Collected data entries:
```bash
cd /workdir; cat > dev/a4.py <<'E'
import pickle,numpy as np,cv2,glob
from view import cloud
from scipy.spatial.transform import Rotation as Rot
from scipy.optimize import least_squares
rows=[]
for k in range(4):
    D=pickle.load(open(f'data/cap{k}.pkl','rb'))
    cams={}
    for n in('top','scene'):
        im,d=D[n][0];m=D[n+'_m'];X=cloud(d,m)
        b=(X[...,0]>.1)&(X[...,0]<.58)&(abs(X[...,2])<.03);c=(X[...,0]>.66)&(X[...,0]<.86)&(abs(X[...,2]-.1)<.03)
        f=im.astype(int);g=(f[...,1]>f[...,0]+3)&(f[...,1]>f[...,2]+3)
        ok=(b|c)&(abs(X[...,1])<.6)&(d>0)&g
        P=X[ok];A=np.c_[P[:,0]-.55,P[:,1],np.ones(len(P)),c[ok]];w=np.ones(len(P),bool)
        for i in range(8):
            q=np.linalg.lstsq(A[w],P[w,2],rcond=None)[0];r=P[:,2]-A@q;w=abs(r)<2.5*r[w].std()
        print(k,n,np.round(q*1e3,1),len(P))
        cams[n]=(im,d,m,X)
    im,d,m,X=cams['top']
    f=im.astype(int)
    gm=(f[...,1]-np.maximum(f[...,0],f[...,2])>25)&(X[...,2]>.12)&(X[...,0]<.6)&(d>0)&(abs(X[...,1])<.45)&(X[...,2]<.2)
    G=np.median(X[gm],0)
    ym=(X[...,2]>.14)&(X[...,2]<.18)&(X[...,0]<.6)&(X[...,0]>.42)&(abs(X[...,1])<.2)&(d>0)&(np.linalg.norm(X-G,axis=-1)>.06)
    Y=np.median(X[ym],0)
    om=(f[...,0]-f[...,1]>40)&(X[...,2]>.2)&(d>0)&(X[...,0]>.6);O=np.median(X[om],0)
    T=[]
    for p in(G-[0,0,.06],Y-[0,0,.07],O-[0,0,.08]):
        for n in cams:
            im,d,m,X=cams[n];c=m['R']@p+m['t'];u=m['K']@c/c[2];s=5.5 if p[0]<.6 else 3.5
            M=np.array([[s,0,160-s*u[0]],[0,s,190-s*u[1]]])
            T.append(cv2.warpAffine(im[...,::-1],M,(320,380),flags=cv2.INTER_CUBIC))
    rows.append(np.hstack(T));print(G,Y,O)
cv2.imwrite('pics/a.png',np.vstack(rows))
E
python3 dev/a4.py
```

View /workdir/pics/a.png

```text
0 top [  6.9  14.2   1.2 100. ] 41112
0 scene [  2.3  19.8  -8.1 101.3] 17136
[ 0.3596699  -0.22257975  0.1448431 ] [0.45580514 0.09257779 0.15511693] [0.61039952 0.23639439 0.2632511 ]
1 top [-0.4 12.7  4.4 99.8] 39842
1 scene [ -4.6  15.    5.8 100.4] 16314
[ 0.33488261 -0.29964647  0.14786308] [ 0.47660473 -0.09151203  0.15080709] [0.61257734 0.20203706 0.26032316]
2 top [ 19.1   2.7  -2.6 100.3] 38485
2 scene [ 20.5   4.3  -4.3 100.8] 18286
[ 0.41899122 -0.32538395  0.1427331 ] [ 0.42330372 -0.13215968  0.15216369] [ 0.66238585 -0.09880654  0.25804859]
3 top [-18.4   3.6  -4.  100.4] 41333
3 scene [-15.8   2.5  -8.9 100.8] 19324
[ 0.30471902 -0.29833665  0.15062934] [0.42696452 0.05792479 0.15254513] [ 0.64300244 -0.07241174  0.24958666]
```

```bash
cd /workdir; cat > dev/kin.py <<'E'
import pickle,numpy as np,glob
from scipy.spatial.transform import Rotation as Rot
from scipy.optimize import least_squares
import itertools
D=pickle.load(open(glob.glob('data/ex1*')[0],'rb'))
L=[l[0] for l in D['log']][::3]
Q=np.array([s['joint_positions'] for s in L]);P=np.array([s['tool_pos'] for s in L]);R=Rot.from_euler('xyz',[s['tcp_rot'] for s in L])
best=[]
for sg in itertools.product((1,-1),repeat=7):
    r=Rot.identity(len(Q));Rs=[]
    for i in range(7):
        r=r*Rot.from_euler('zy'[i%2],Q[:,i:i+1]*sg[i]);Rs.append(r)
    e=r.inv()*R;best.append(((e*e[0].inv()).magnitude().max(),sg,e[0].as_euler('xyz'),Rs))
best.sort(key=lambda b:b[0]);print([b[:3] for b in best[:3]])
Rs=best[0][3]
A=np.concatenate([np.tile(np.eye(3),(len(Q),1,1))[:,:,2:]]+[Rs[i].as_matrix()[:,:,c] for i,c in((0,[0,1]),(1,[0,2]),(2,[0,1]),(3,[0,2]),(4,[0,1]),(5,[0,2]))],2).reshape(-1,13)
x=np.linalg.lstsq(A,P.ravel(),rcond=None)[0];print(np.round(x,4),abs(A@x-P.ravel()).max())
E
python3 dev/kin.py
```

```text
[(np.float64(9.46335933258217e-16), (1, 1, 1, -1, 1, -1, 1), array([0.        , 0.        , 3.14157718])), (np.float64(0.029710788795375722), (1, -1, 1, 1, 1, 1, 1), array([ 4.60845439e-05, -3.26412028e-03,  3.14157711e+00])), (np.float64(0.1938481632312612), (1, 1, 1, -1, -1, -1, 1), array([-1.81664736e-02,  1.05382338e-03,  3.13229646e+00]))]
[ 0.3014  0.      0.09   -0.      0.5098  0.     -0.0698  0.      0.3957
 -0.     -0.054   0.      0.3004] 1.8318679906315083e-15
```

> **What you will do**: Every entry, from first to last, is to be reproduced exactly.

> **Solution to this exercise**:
```bash
cd /workdir; cat > dev/a4.py <<'E'
import pickle,numpy as np,cv2,glob
from view import cloud
from scipy.spatial.transform import Rotation as Rot
from scipy.optimize import least_squares
rows=[]
for k in range(4):
    D=pickle.load(open(f'data/cap{k}.pkl','rb'))
    cams={}
    for n in('top','scene'):
        im,d=D[n][0];m=D[n+'_m'];X=cloud(d,m)
        b=(X[...,0]>.1)&(X[...,0]<.58)&(abs(X[...,2])<.03);c=(X[...,0]>.66)&(X[...,0]<.86)&(abs(X[...,2]-.1)<.03)
        f=im.astype(int);g=(f[...,1]>f[...,0]+3)&(f[...,1]>f[...,2]+3)
        ok=(b|c)&(abs(X[...,1])<.6)&(d>0)&g
        P=X[ok];A=np.c_[P[:,0]-.55,P[:,1],np.ones(len(P)),c[ok]];w=np.ones(len(P),bool)
        for i in range(8):
            q=np.linalg.lstsq(A[w],P[w,2],rcond=None)[0];r=P[:,2]-A@q;w=abs(r)<2.5*r[w].std()
        print(k,n,np.round(q*1e3,1),len(P))
        cams[n]=(im,d,m,X)
    im,d,m,X=cams['top']
    f=im.astype(int)
    gm=(f[...,1]-np.maximum(f[...,0],f[...,2])>25)&(X[...,2]>.12)&(X[...,0]<.6)&(d>0)&(abs(X[...,1])<.45)&(X[...,2]<.2)
    G=np.median(X[gm],0)
    ym=(X[...,2]>.14)&(X[...,2]<.18)&(X[...,0]<.6)&(X[...,0]>.42)&(abs(X[...,1])<.2)&(d>0)&(np.linalg.norm(X-G,axis=-1)>.06)
    Y=np.median(X[ym],0)
    om=(f[...,0]-f[...,1]>40)&(X[...,2]>.2)&(d>0)&(X[...,0]>.6);O=np.median(X[om],0)
    T=[]
    for p in(G-[0,0,.06],Y-[0,0,.07],O-[0,0,.08]):
        for n in cams:
            im,d,m,X=cams[n];c=m['R']@p+m['t'];u=m['K']@c/c[2];s=5.5 if p[0]<.6 else 3.5
            M=np.array([[s,0,160-s*u[0]],[0,s,190-s*u[1]]])
            T.append(cv2.warpAffine(im[...,::-1],M,(320,380),flags=cv2.INTER_CUBIC))
    rows.append(np.hstack(T));print(G,Y,O)
cv2.imwrite('pics/a.png',np.vstack(rows))
E
python3 dev/a4.py
```

View /workdir/pics/a.png

```text
0 top [  6.9  14.2   1.2 100. ] 41112
0 scene [  2.3  19.8  -8.1 101.3] 17136
[ 0.3596699  -0.22257975  0.1448431 ] [0.45580514 0.09257779 0.15511693] [0.61039952 0.23639439 0.2632511 ]
1 top [-0.4 12.7  4.4 99.8] 39842
1 scene [ -4.6  15.    5.8 100.4] 16314
[ 0.33488261 -0.29964647  0.14786308] [ 0.47660473 -0.09151203  0.15080709] [0.61257734 0.20203706 0.26032316]
2 top [ 19.1   2.7  -2.6 100.3] 38485
2 scene [ 20.5   4.3  -4.3 100.8] 18286
[ 0.41899122 -0.32538395  0.1427331 ] [ 0.42330372 -0.13215968  0.15216369] [ 0.66238585 -0.09880654  0.25804859]
3 top [-18.4   3.6  -4.  100.4] 41333
3 scene [-15.8   2.5  -8.9 100.8] 19324
[ 0.30471902 -0.29833665  0.15062934] [0.42696452 0.05792479 0.15254513] [ 0.64300244 -0.07241174  0.24958666]
```

```bash
cd /workdir; cat > dev/kin.py <<'E'
import pickle,numpy as np,glob
from scipy.spatial.transform import Rotation as Rot
from scipy.optimize import least_squares
import itertools
D=pickle.load(open(glob.glob('data/ex1*')[0],'rb'))
L=[l[0] for l in D['log']][::3]
Q=np.array([s['joint_positions'] for s in L]);P=np.array([s['tool_pos'] for s in L]);R=Rot.from_euler('xyz',[s['tcp_rot'] for s in L])
best=[]
for sg in itertools.product((1,-1),repeat=7):
    r=Rot.identity(len(Q));Rs=[]
    for i in range(7):
        r=r*Rot.from_euler('zy'[i%2],Q[:,i:i+1]*sg[i]);Rs.append(r)
    e=r.inv()*R;best.append(((e*e[0].inv()).magnitude().max(),sg,e[0].as_euler('xyz'),Rs))
best.sort(key=lambda b:b[0]);print([b[:3] for b in best[:3]])
Rs=best[0][3]
A=np.concatenate([np.tile(np.eye(3),(len(Q),1,1))[:,:,2:]]+[Rs[i].as_matrix()[:,:,c] for i,c in((0,[0,1]),(1,[0,2]),(2,[0,1]),(3,[0,2]),(4,[0,1]),(5,[0,2]))],2).reshape(-1,13)
x=np.linalg.lstsq(A,P.ravel(),rcond=None)[0];print(np.round(x,4),abs(A@x-P.ravel()).max())
E
python3 dev/kin.py
```

```text
[(np.float64(9.46335933258217e-16), (1, 1, 1, -1, 1, -1, 1), array([0.        , 0.        , 3.14157718])), (np.float64(0.029710788795375722), (1, -1, 1, 1, 1, 1, 1), array([ 4.60845439e-05, -3.26412028e-03,  3.14157711e+00])), (np.float64(0.1938481632312612), (1, 1, 1, -1, -1, -1, 1), array([-1.81664736e-02,  1.05382338e-03,  3.13229646e+00]))]
[ 0.3014  0.      0.09   -0.      0.5098  0.     -0.0698  0.      0.3957
 -0.     -0.054   0.      0.3004] 1.8318679906315083e-15
```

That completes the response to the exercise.